OK, there were certainly rooms filled with all that, but we were also quite fortunate to see the special haute couture exhibition of Erik Mortensen, considered to be the closest Denmark has come to the Paris Fashion world of designers. There were over 50 haute couture gowns on display in his “I Am Black Velvet” exhibit, each a stunning beauty. What made the collection even more striking were the video clips airing on the walls, shot from fashion shows with elegant models strutting down the catwalk wearing these same pieces. Neither had I realized Danes were so prominent in textiles and fabrics, or how much influence Japanese art inspired Danish arts until I walked through the collections and read the signage.
She went by many names. Karen Dinesen. Izak Dinesen. Tania Blixen. Karen Blixsen. People who can’t think of her name may remember the book which became the critically-acclaimed movie Out of Africa. Starring Meryl Streep, the book was written from Karen Dinesen Blixen’s personal experiences. She was born in 1885 and died in 1962 at 77. As we wandered through her birth home in Rungstedlund, where she fled after her husband gave her syphilis and then divorced her, it was apparent that her circumstances failed to drain her fertile imagination. It was here that she wrote some of her other memorable books, such as Seven Gothic Tales and Babette’s Feast.

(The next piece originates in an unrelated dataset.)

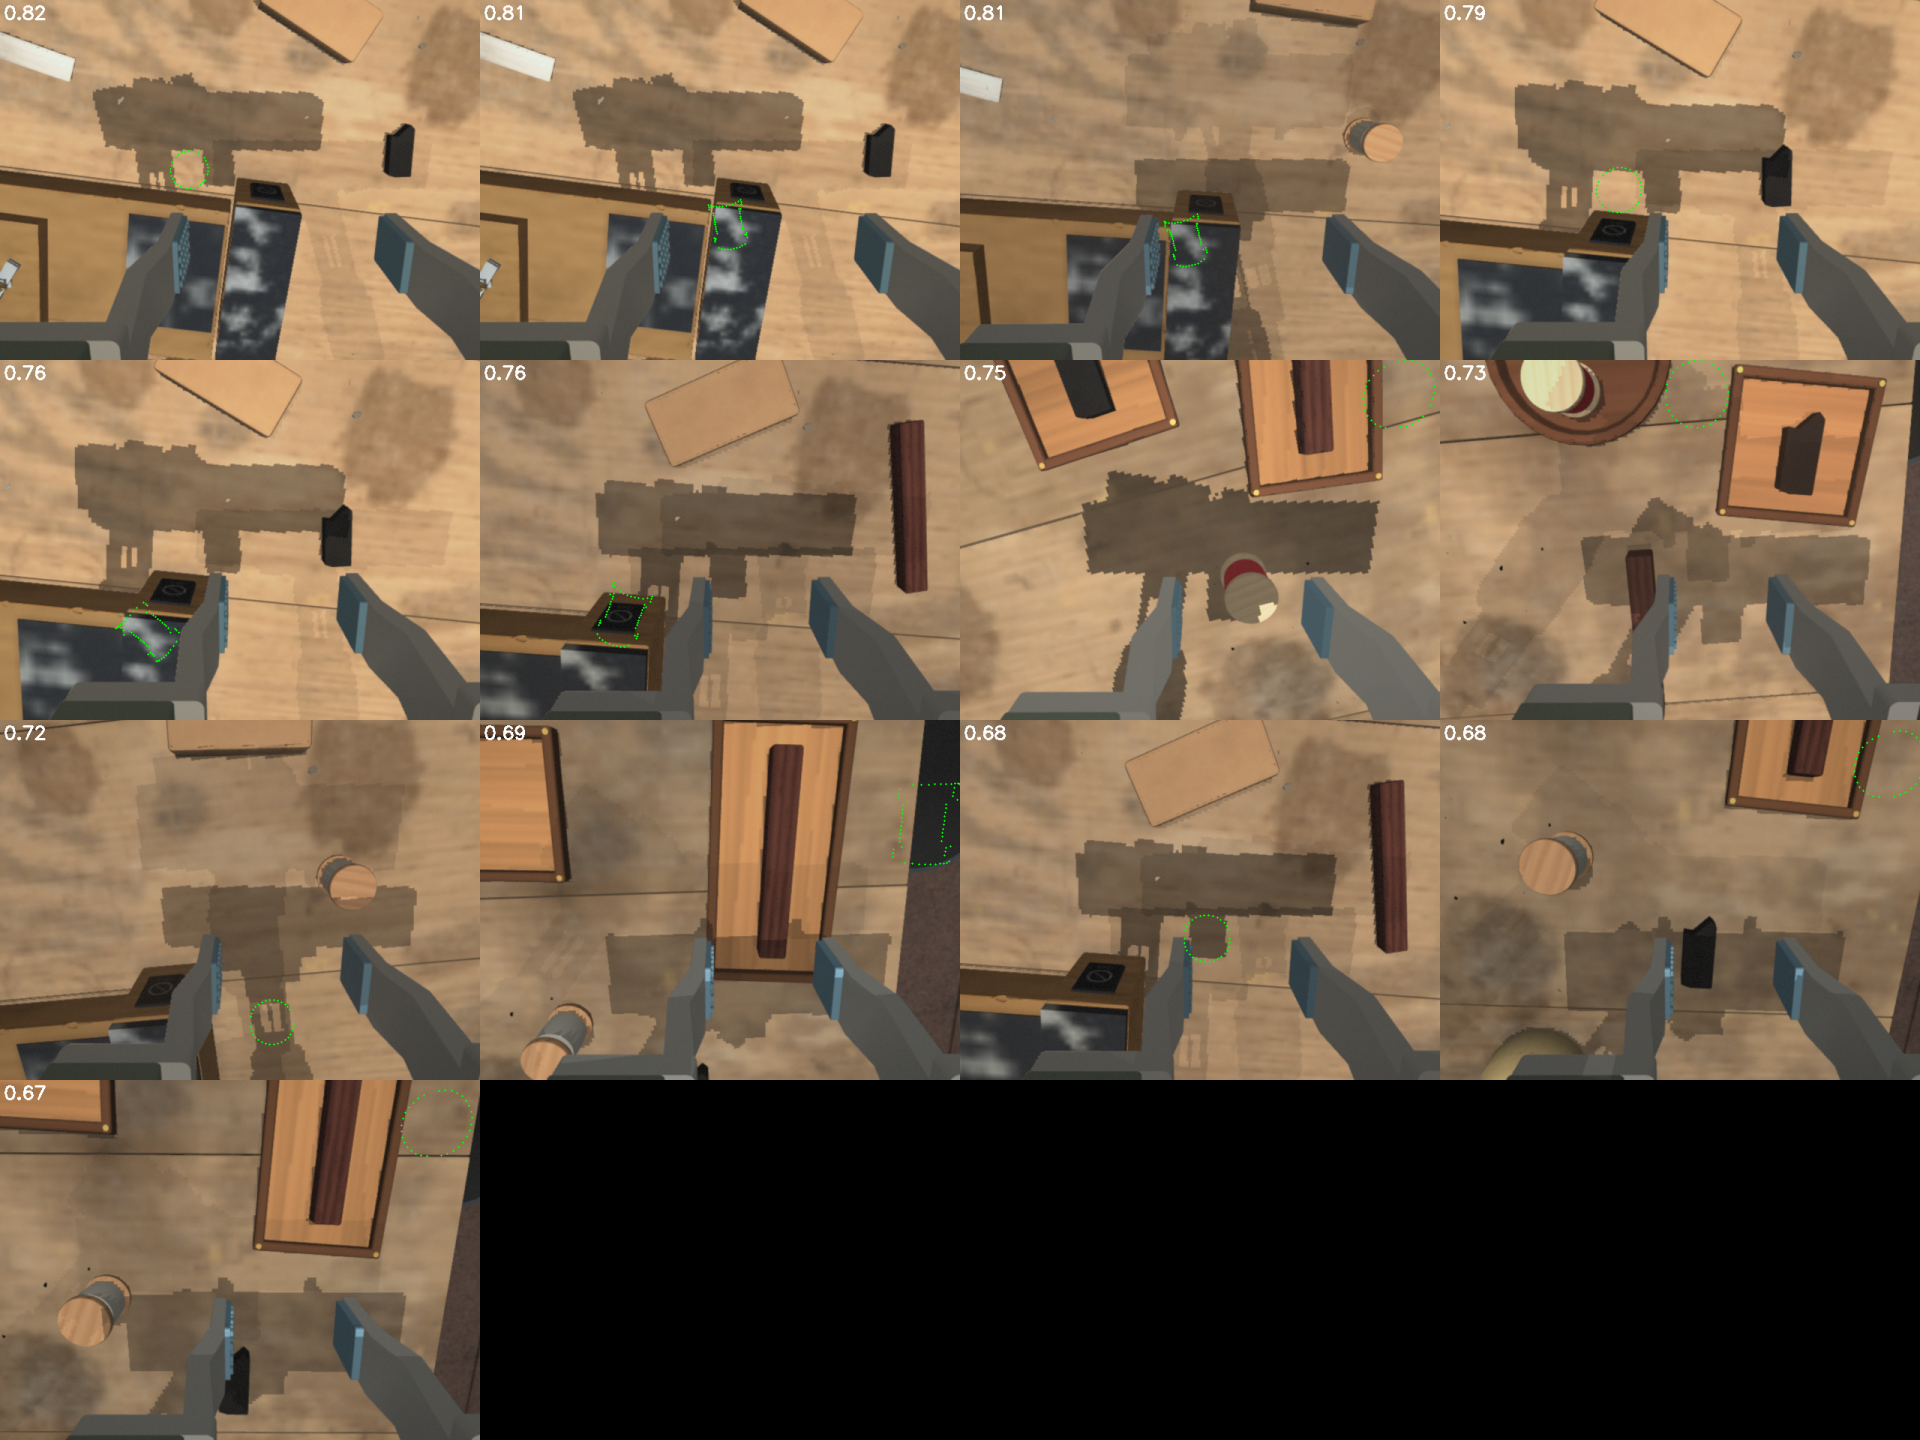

If you are a fan of Shakespeare, you might call this medieval fortress, Hamlet’s Castle. The actual name is Elsinore Kronborg Castle. It sits on a narrow slit of land in Helsingør (Elsinore), North Sealand, between Sweden and Denmark, where it could have halted enemy attacks and for over 400 years, allowed the Danes to collect a toll from ships wishing safe passage to parts beyond. In its heyday as a military castle, you’d take an immediate right into the fortress. The top floor was reserved for soldiers. The floor below for prisoners. Even now, as we walked single file through the narrow, dark and dank curved rock walls to where the cells were, it was not difficult to realize few prisoners could have long survived the 38 degrees the dungeons maintained.
First built by Erik VII in the 15th century, Kronborg Castle was later rebuilt by Frederick II in Dutch Renaissance style. In the 17th century, it was once again reconstructed, but along the lines of the original structure. When we visited, period costumed actors re-enact scenes from Hamlet, both in the castle and outside in the open air courtyard, where full plays are often presented during the summer. Kronborg became a UNESCO World Heritage Site in 2000.
One of the cutest villages (if a village can be called cute) we toured was Dragør Havn, which translates to “drag your boats.” Houses are mostly painted yellow and lean into one another. Roofs are either thatched or bear rust-colored tile. The only flowers I saw were hollyhocks; in reds, white, and pinks. They spilled from the exterior base of homes into the narrow cobbled streets that weren’t much wider than a path, creating an impression of beauty flowing wildly free.
As enchanting as the appearance of the village is, two items made it vastly more interesting.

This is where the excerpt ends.